Monthly Archives: August 2013

Hagiography Society: Leeds Medieval Congress 2014, Sponsored Sessions – Call For Papers

The Hagiography Society seeks either individual papers or full session proposals for sponsored sessions at the International Medieval Congress 2014 in Leeds (7-10 July). Although all proposals relating to saints and hagiography will be considered, those which respond to the congress theme of ‘Empire’ or to the suggested sessions below are particularly welcomed.

Shifting Practices, Priorities, and Perceptions: The Changing Nature of Medieval Saints’ Cults.

 Whether considered from the standpoint of a single cult centre, or a saint with a following spread over a wide geographic area, the practices, motivations, and audiences of saints’ cults often changed over time. Papers in this panel might explore this issue through a variety of lenses: using available documentation of cult practice and promotion, iconographic changes seen in the representation of saints over time, alterations made to shrines and buildings, developments in the hagiographical tradition as witnessed by surviving copies of vitae, or other approaches. Interdisciplinary work is welcomed.
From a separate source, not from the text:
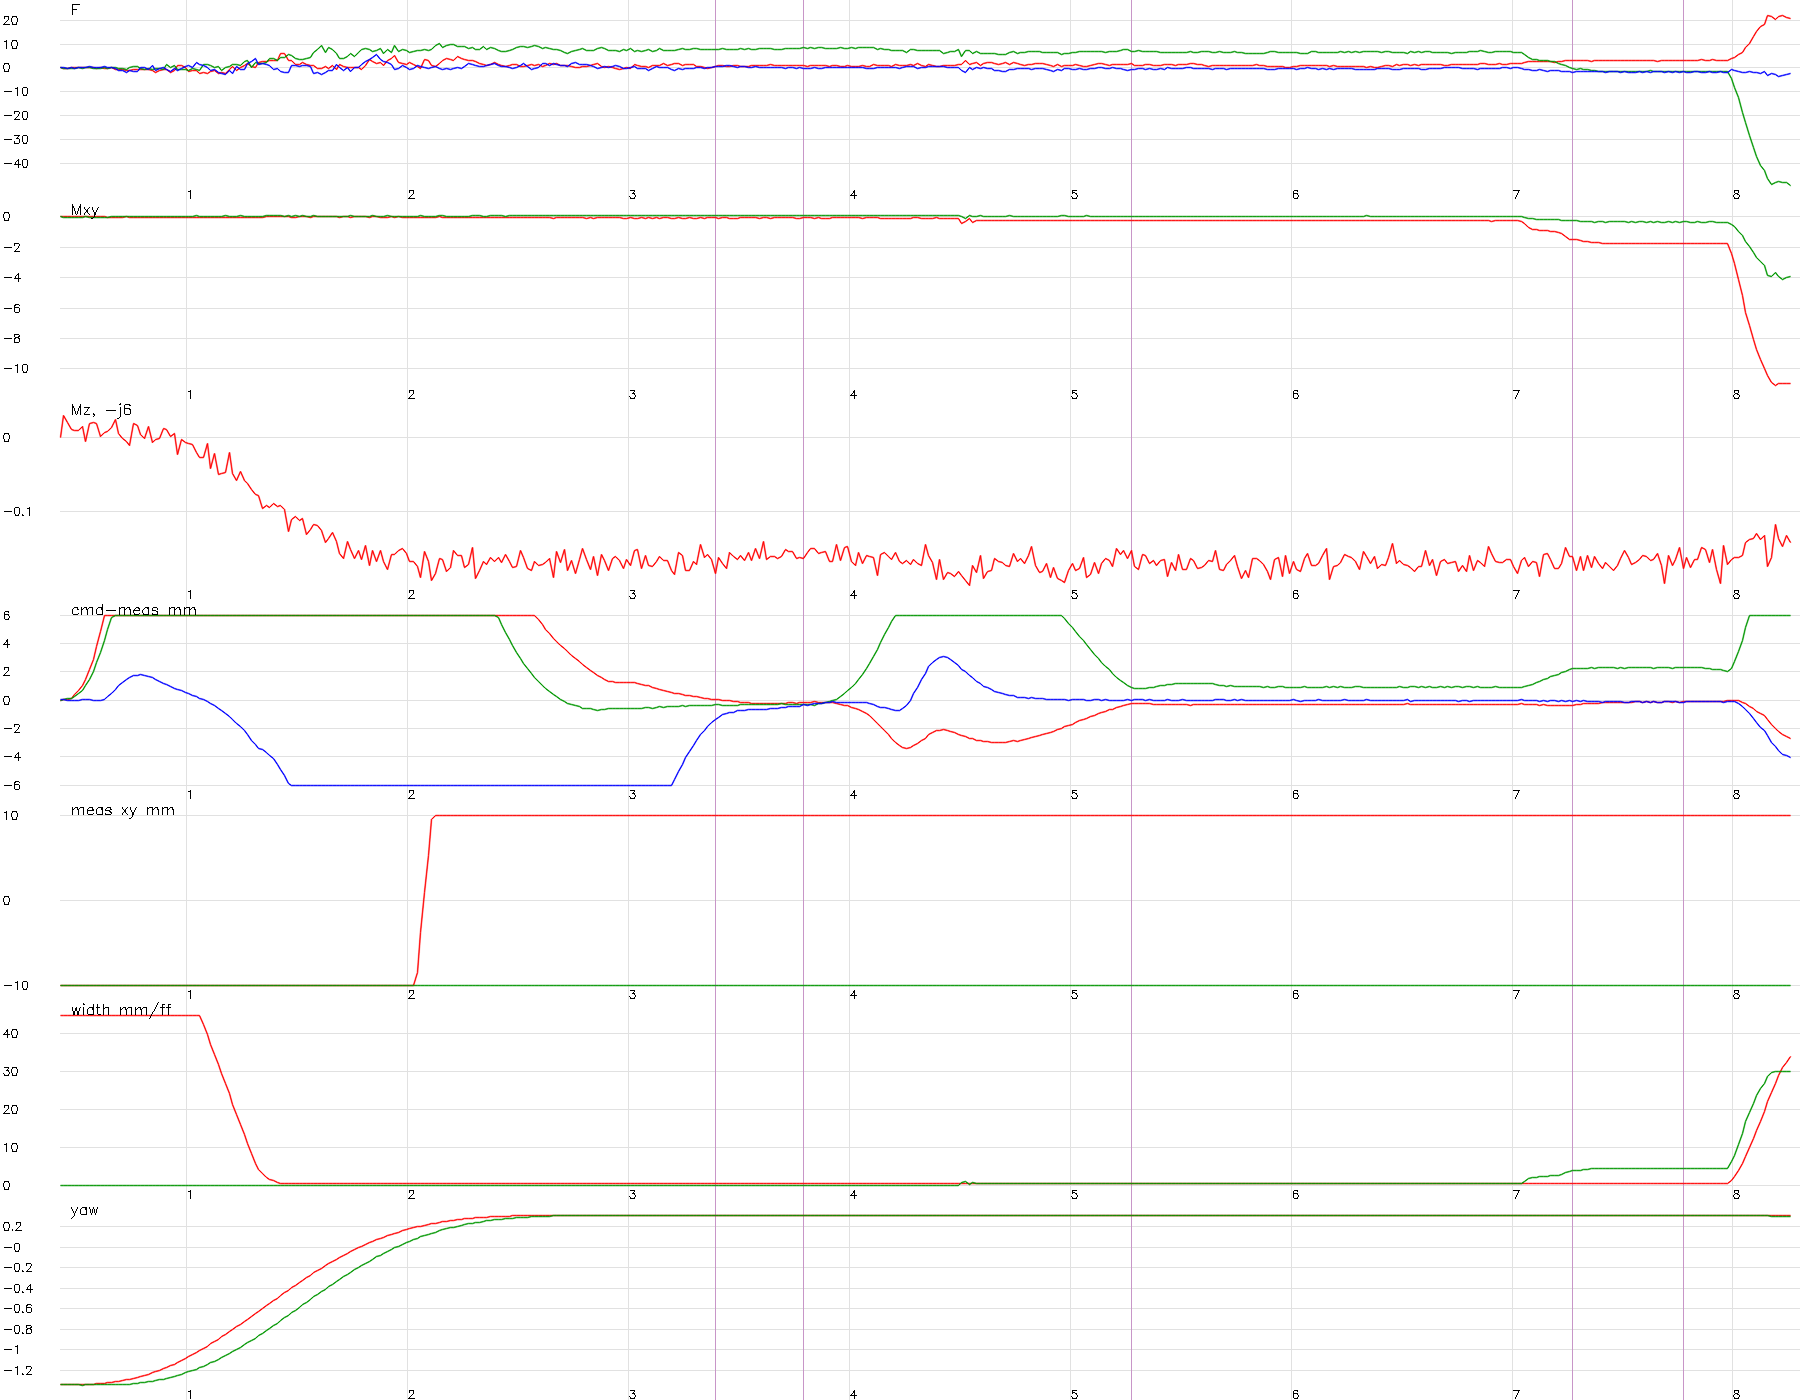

Local Heroes: New Approaches to the Study of Minor Saints and their Cults. 

This session is intended to provide an arena for scholars currently working on lesser-known saints and cults for which only fleeting textual, visual and/or material evidence remains. Proposed papers should engage with some of the following questions: What avenues of investigation are open to researchers in this area? How have new methodologies changed the field? How significant were these cults to the communities who venerated them? What factors prevented these saints from achieving wider prominence? And what insights do such micro-studies add to our broader understanding of medieval devotional practices?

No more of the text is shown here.